The limits of Moscow’s relationship with Washington were even more visible when it came to Iraq and Iran. Disappointing Bush, Putin could not resist aggravating the split in NATO, a traditional Soviet objective, and sided with French President Jacques Chirac and German Chancellor Gerhard Schroeder in opposing the war on Saddam. As for Iran, Russia had an important tie through its nuclear reactor at Bushehr. Putin used this relationship to become a kind of intermediary between the United States, the Europeans, and the ayatollahs in the controversy over Iran’s nuclear enrichment plan. The Russian leader even devised a solution that would put him in the catbird seat: enrichment might be conducted under Moscow’s control outside Iran thereby assuring both a supply of fuel for Tehran and relief for those who feared an Iranian bomb. Bush accepted the proposal but the Iranians refused, angering Putin and justifying his participation in more U.N. sanctions. Still, he would not agree to more draconian steps; he refused to suspend the Bushehr project entirely and he readily sold Iran advanced air defenses.

The Munich Manifesto
The most sensational of Putin’s foreign policy pronouncements were reserved for the Western front. Already in 2002, he declared in a New Year’s address that the end of the Soviet Union was the greatest disaster of the 20th century. It was not until February 10, 2007, however, that he gave the fullest public expression to Russian resentments at the Munich Conference on Security Policy, a longstanding gathering of American and European officials and analysts.

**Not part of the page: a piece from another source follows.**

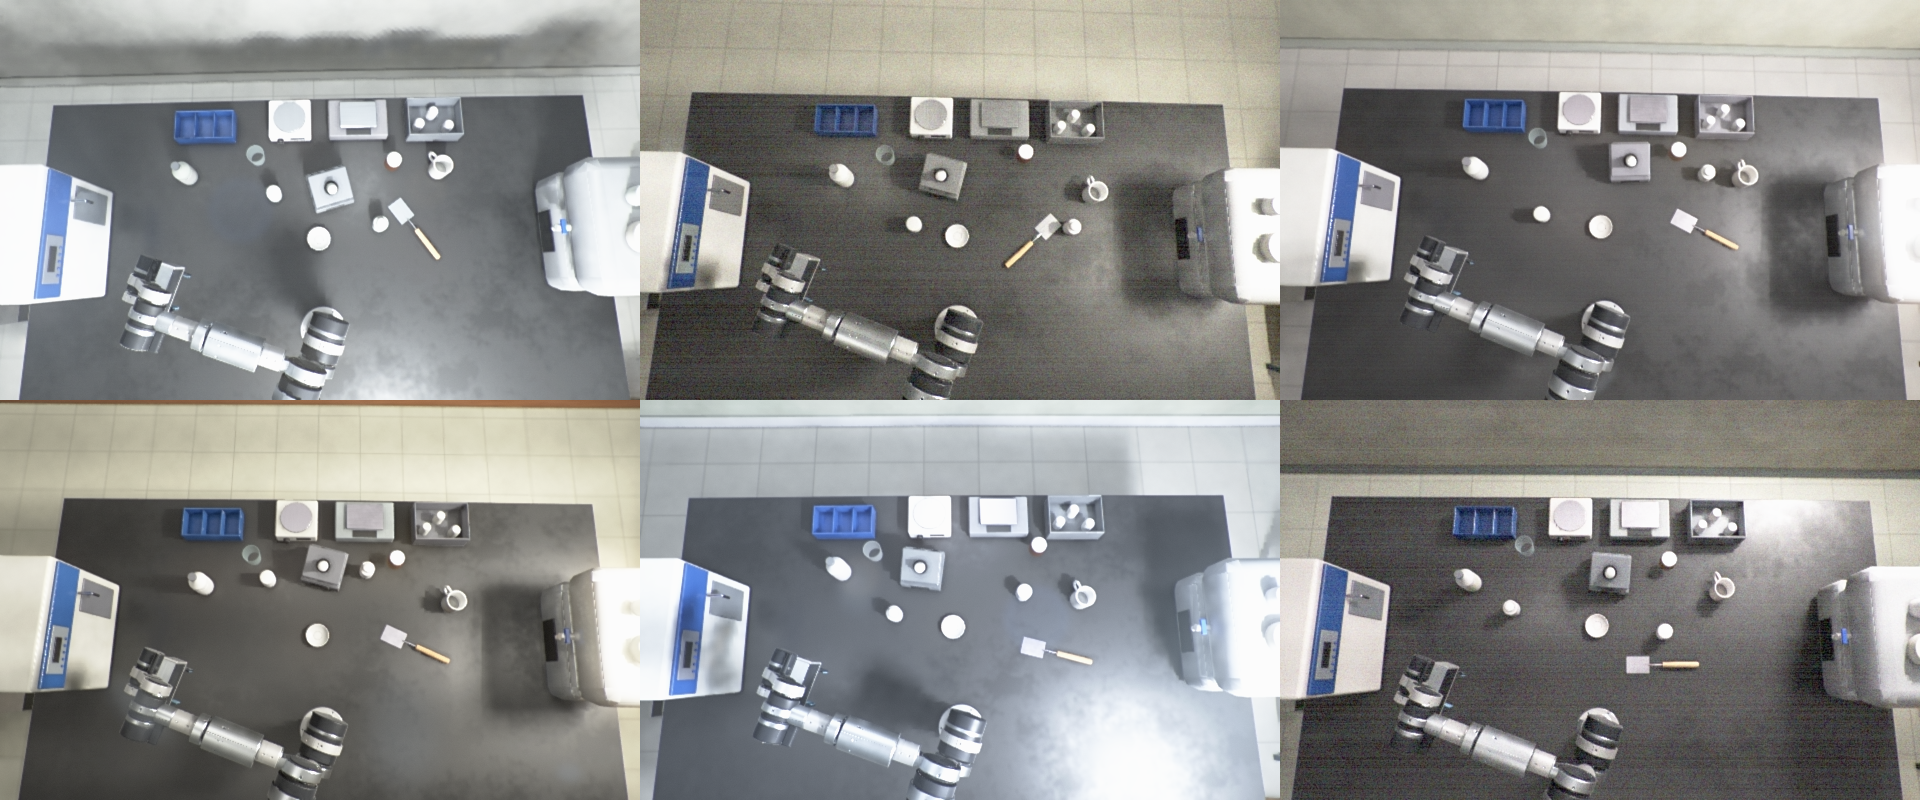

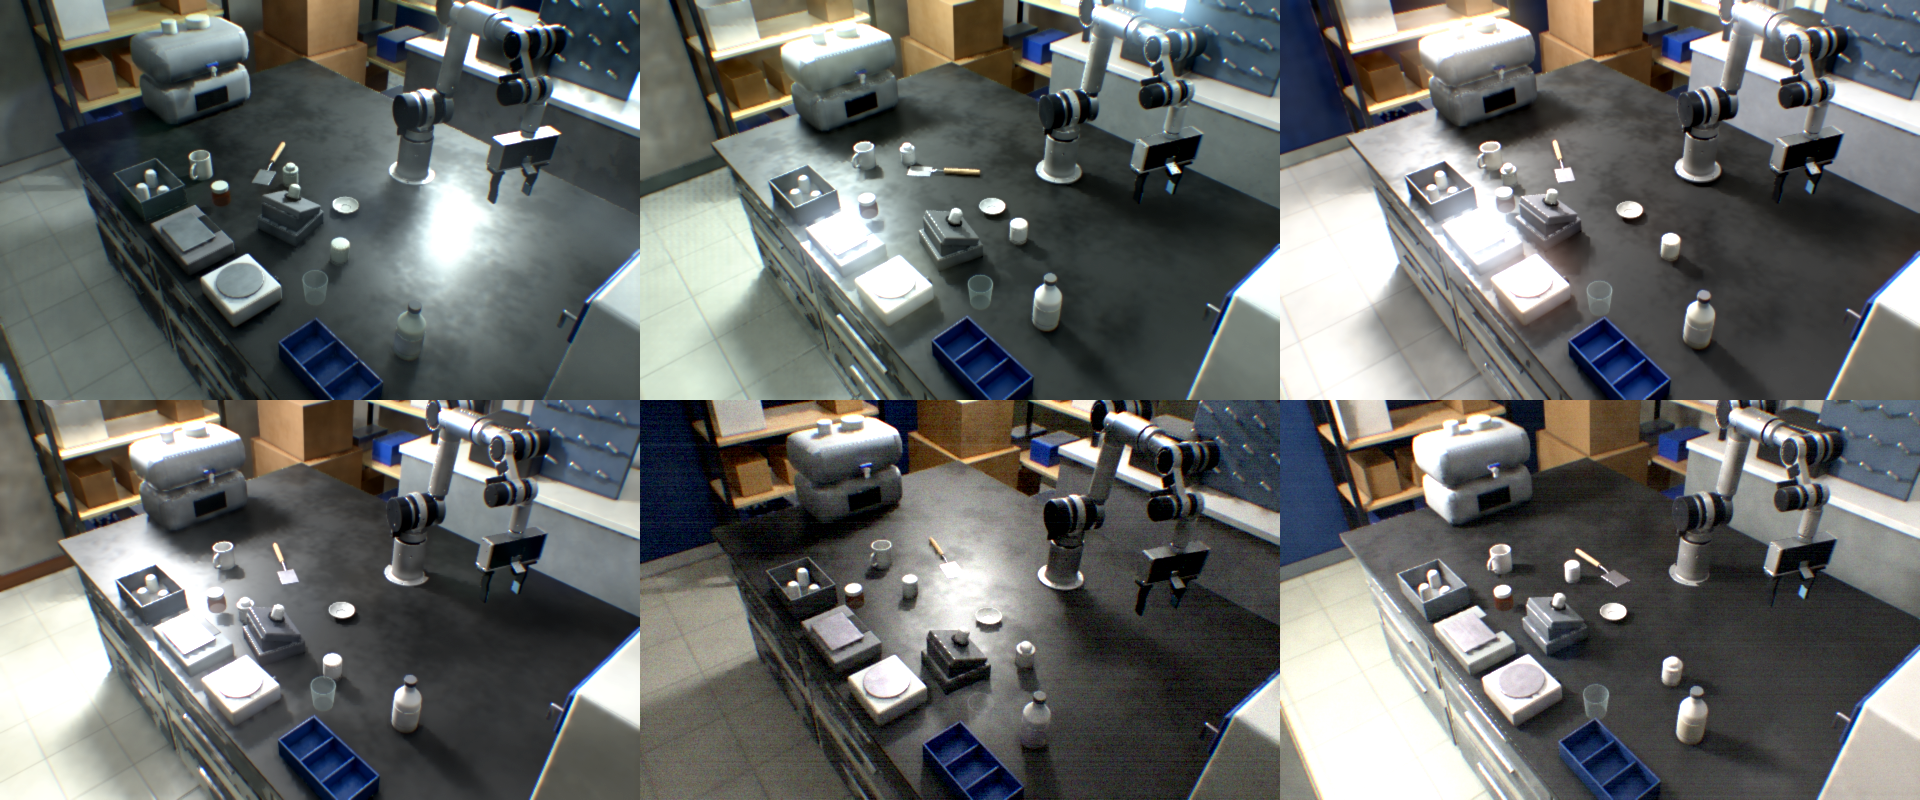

Putin began by attacking the “international architecture” dominated, as he said, by one nation as inherently unjust. Then he turned to Europe, arguing that U.S. plans for missile defense systems in Poland and the Czech Republic against an incipient Iranian threat were really part of a broader anti-Russian policy. “I think it is obvious that NATO expansion does not have any relation with the modernization of the Alliance itself or with ensuring security in Europe,” Putin asserted. “On the contrary, it represents a serious provocation….against whom is this expansion intended?”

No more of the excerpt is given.